Just look at how much water there is. Every molecule in this river, every molecule in every raindrop in every cloud has been transported from the Pacific, over the Andes, into the continental interior here… just imagine how much energy that is. (…) This is the Iguazu falls, a quarter of a million gallons of water flow through here every second.

The greater the number of sunspots, the more powerful our star becomes (…) we discovered that the sun has seasons.

He showed me what happens when you superimpose this solar data and the water levels on the river. (…) it’s a very striking correlation.


Corona solar

The sun’s face is now completely shrouded by the moon. Only now, during totality, is a hidden wonder of the sun revealed.
That’s the sun’s atmosphere. Those are a clouds, that’s the solar corona. (…) The sun atmosphere is strange. (…) Through mechanisms that we yet don’t fully understand, the corona is much hotter than the surface. Here temperatures sore to over a million degrees Celsius.


Viento solar

The magnetic field emanates from deep within our planet’s spinning, iron rich core. And it’s this gigantic force field, known as the magnetosphere that deflects most of the solar wind harmlessly away into space. But the planet doesn’t escape completely (…) Eventually the energy is released, accelerating a stream of electrically charged particles down the field lines towards the poles. And when these particles (…) hit the Earth’s atmosphere, they create one of the most beautiful sights in nature.

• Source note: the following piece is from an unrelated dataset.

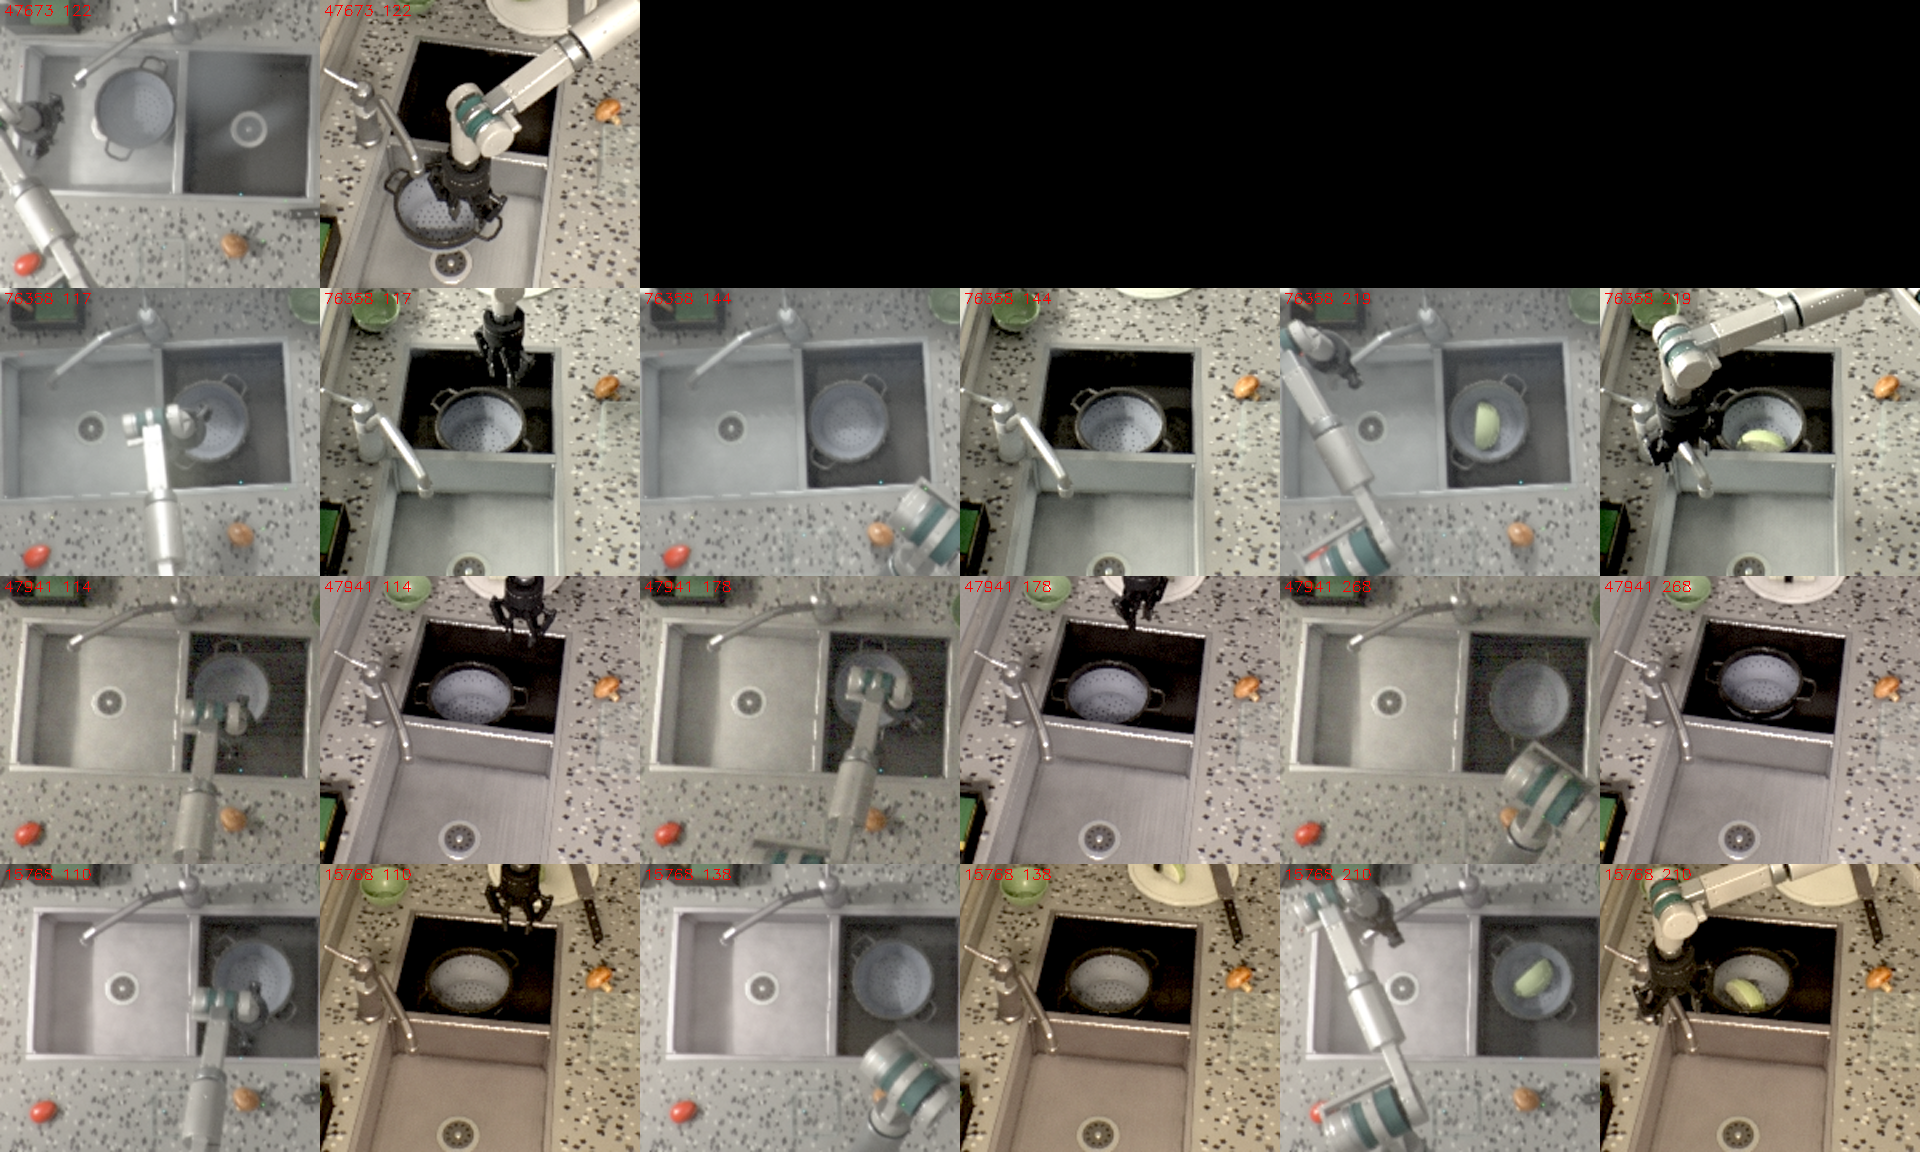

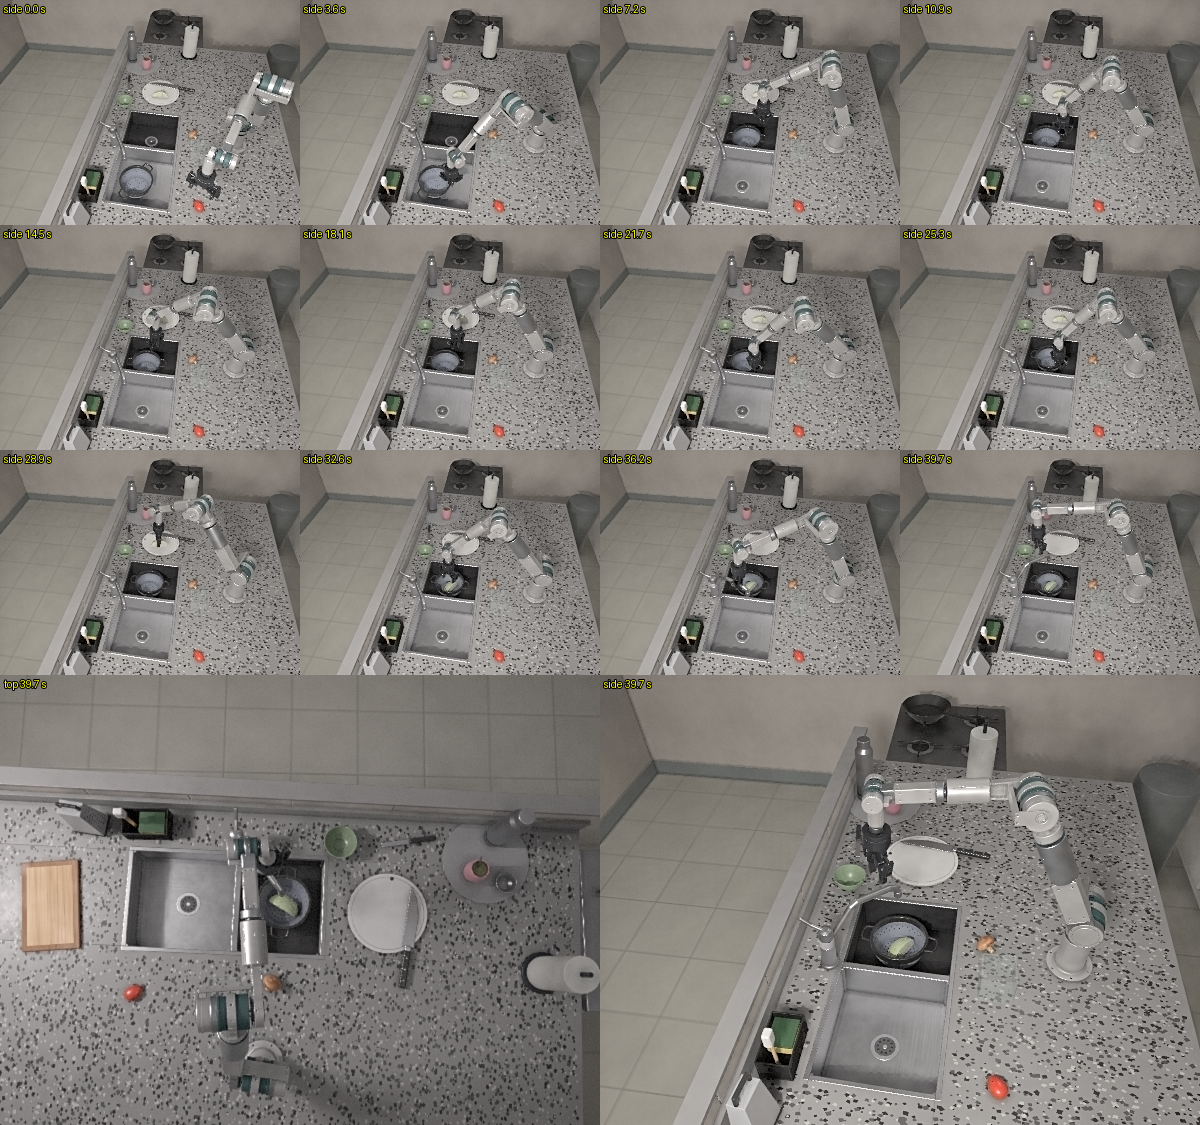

Both Voyager spacecrafts are constantly measuring solar wind as it fades away. One day soon they WILL find the place where the Sun’s last physical trace finally runs out.

Nube de Oort

And that cloud of snow balls is called the Oort cloud [which] extends out to 50,000 astronomical units. (…) This is the full extent of the Sun’s empire. The lightest gravitational touch, which retains a cloud of ice, enclosing the Sun in a colossal sphere. Beyond the Oort cloud, there is nothing.

Diagrama Hertzprung-Russell

The next thing you notice is that [stars] are actually coloured. (...) Astronomers have gazed upon a galaxy full of stars, at all stages of their lives. (…) They’ve meticulously charted the nearest 10,000 of them, and then arranged each according to its colour and brightness. What emerges is one of the most powerful and elegant tools in the whole of astronomy. The Hertzprung-Russell diagram.


This diagram allows astronomers to predict the history and evolution of stars, and in particular the future life of our sun. (…)

Final del sol

Eventually, the fuel will run out, and its core will collapse. Then something remarkable will happen. The sun’s outer layers will expand, and its colour will shift. Mercury will be little more than a memory as it is engulfed by the expanding red Sun. (…) our own planet’s prospects are dim. (...) For a few brief instants it will be 2000 times as bright as it is now, but that won’t last for long, eventually it will shed its outer layers and all that will be left will be its cooling core, a faint cinder that will glow, well... pretty much until the end of time.